С самого начала «Серапионовы братья» не были едины в своих взглядах на творческие принципы — в объединении существовали «западное» и «восточное» направления, что вызвало раздражение Евгения Замятина, писавшего, что почти все они «сошли с рельс и поскакивают по шпалам». Но «поскакивания» их были чрезвычайно интересны! Авантюрный остросюжетный жанр особенно привлекал Льва Лунца, Михаила Слонимского, Вениамина Каверина, ставивших во главу угла своих сочинений во многом именно гофмановские причудливые романтические сюжеты, никогда не случавшиеся события, порой и несуществовавшие имена. Не случайно 14 декабря 1923 года Вениамин Каверин писал Льву Лунцу в Германию: «Скоро придет наше время, Лёвушка. Здесь в литературе разброд, сумятица, неразбериха и поверх всего всплывает — что, как ты думаешь? Авантюрный роман, рассказ, повесть — черт его знает, что, но тяга к движению, к смене эпизодов, к интересу сюжетному по преимуществу.
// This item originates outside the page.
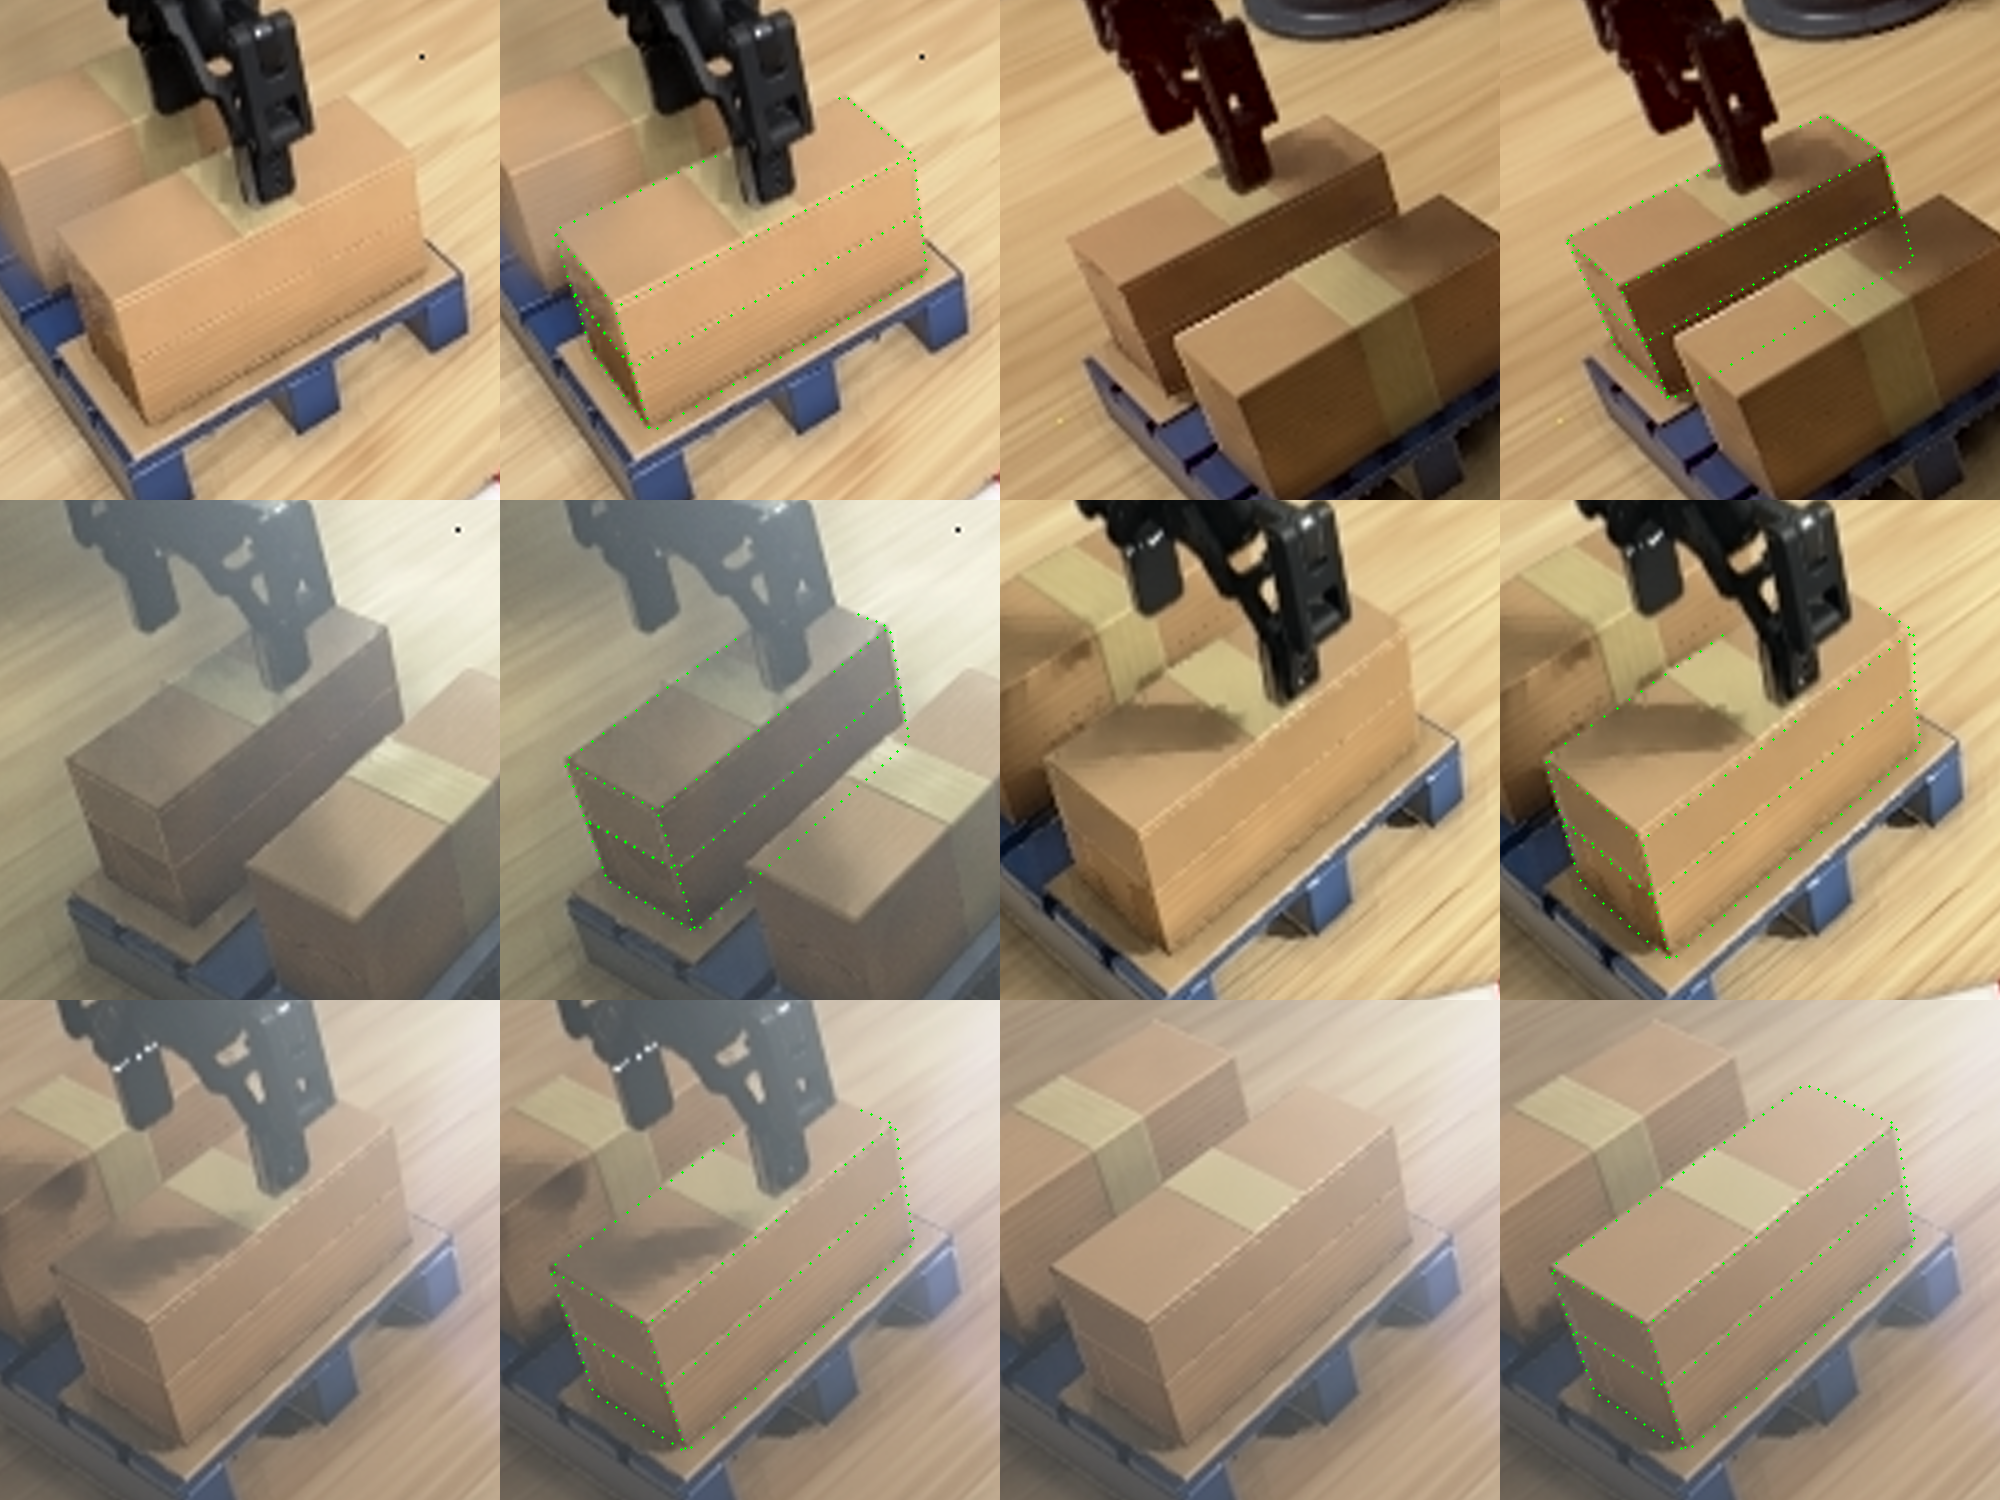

Пока это идет от кино, быть может, но я убежден, что это не случайно. И что ценнее всего — это то, что авантюра идет снизу, бьет прямо с улицы. Госиздат заказывает авантюрные романы. Не пройдет и двух лет, как эта вялая, как карамора, литература сдохнет (речь идет об „орнаментальной“ прозе. — Н. С.), и тогда мы повоюем…»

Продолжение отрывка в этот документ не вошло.